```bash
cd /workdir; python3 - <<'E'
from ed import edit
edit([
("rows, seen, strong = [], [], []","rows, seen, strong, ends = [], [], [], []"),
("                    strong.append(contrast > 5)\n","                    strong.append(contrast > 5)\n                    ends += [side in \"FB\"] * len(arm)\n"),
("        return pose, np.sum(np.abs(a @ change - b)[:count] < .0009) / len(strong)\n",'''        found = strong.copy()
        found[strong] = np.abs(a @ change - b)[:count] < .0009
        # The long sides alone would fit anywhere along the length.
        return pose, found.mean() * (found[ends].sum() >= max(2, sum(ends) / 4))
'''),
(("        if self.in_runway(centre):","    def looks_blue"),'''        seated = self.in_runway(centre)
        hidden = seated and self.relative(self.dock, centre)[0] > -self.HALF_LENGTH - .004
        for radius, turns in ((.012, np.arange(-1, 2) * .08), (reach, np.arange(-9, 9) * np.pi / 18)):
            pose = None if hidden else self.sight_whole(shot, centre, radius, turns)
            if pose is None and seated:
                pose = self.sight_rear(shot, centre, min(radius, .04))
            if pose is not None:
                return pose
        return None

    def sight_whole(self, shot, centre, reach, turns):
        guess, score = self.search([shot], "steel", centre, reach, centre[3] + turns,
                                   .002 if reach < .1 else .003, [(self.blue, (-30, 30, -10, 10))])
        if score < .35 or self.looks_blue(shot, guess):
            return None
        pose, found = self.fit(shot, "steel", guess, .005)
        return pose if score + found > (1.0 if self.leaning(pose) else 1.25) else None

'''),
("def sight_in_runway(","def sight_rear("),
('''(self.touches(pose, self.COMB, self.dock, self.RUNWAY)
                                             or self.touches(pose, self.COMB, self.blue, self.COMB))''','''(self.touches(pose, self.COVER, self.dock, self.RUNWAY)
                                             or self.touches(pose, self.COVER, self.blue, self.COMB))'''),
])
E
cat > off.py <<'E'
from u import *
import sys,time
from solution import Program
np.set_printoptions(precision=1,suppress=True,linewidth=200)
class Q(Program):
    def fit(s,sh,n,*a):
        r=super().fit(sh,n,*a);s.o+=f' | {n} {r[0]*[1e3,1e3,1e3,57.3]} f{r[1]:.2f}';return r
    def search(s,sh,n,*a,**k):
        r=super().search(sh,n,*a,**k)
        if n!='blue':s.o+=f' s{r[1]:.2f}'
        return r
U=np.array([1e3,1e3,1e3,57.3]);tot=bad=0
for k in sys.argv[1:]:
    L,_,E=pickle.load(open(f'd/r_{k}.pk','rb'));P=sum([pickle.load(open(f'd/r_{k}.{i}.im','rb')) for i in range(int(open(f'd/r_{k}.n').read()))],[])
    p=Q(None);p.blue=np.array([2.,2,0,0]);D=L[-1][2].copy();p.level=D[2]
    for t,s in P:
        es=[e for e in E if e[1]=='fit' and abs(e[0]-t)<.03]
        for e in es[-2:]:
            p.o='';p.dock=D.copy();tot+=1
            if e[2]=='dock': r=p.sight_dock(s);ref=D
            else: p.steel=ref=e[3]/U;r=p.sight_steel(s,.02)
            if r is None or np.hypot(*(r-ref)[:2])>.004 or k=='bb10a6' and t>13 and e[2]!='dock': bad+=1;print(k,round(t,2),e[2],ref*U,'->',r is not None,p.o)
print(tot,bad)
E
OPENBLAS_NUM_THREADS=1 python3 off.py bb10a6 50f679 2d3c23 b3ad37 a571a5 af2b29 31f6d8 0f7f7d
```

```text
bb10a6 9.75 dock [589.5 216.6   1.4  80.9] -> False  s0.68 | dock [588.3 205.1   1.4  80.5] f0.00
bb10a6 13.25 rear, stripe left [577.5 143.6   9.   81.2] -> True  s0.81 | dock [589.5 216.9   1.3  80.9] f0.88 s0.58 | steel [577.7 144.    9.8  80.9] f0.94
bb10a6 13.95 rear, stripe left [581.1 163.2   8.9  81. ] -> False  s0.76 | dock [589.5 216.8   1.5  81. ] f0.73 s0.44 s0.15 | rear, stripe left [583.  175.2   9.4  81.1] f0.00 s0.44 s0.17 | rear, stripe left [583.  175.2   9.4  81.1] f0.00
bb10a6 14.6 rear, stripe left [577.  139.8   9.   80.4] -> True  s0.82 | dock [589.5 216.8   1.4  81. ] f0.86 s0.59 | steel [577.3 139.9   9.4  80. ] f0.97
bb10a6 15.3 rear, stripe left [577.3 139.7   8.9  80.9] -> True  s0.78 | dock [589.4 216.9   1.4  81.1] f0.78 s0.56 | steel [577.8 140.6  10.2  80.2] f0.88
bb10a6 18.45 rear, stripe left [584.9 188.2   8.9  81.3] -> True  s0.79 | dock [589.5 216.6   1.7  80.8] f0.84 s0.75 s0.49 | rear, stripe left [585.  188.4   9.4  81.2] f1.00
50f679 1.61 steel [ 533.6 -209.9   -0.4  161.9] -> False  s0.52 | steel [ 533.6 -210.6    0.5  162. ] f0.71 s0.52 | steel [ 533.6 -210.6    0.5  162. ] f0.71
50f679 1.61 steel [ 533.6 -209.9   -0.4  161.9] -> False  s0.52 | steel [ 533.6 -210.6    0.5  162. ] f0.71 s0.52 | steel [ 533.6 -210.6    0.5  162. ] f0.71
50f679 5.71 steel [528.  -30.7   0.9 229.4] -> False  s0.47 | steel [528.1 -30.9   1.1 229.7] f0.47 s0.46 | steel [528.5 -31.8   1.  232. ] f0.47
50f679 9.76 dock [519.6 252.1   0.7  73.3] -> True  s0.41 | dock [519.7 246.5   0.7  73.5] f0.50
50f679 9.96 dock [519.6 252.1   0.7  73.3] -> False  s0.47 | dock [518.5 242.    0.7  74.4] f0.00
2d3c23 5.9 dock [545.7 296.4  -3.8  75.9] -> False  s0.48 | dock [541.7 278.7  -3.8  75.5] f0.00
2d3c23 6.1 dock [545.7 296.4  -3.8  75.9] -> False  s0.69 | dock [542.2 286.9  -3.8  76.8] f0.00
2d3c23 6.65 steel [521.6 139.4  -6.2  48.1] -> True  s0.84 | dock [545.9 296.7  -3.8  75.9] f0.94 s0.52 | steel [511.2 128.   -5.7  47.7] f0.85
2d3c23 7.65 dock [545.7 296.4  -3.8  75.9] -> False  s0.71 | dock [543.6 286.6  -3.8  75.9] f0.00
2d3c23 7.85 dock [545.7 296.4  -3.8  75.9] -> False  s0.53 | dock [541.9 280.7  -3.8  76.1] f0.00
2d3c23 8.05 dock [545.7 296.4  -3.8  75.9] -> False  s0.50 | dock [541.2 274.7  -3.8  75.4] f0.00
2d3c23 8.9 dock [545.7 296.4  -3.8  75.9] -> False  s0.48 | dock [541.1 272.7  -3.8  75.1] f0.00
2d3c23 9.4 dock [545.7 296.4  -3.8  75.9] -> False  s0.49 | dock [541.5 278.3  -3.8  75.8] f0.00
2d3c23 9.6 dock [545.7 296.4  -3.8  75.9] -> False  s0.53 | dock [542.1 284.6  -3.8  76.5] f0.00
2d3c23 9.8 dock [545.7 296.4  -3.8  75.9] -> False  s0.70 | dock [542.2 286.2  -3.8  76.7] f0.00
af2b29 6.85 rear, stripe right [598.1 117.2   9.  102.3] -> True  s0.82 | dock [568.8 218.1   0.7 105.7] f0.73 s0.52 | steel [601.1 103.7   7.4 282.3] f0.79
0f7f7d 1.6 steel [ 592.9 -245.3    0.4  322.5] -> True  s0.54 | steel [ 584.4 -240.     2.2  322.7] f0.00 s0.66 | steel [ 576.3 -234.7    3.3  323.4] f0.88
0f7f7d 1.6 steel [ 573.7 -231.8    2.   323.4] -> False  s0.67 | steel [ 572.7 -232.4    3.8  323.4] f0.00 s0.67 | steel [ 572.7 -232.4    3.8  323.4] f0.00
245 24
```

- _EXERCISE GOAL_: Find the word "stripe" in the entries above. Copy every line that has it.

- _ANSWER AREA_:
bb10a6 13.25 rear, stripe left [577.5 143.6   9.   81.2] -> True  s0.81 | dock [589.5 216.9   1.3  80.9] f0.88 s0.58 | steel [577.7 144.    9.8  80.9] f0.94
bb10a6 13.95 rear, stripe left [581.1 163.2   8.9  81. ] -> False  s0.76 | dock [589.5 216.8   1.5  81. ] f0.73 s0.44 s0.15 | rear, stripe left [583.  175.2   9.4  81.1] f0.00 s0.44 s0.17 | rear, stripe left [583.  175.2   9.4  81.1] f0.00
bb10a6 14.6 rear, stripe left [577.  139.8   9.   80.4] -> True  s0.82 | dock [589.5 216.8   1.4  81. ] f0.86 s0.59 | steel [577.3 139.9   9.4  80. ] f0.97
bb10a6 15.3 rear, stripe left [577.3 139.7   8.9  80.9] -> True  s0.78 | dock [589.4 216.9   1.4  81.1] f0.78 s0.56 | steel [577.8 140.6  10.2  80.2] f0.88
bb10a6 18.45 rear, stripe left [584.9 188.2   8.9  81.3] -> True  s0.79 | dock [589.5 216.6   1.7  80.8] f0.84 s0.75 s0.49 | rear, stripe left [585.  188.4   9.4  81.2] f1.00
af2b29 6.85 rear, stripe right [598.1 117.2   9.  102.3] -> True  s0.82 | dock [568.8 218.1   0.7 105.7] f0.73 s0.52 | steel [601.1 103.7   7.4 282.3] f0.79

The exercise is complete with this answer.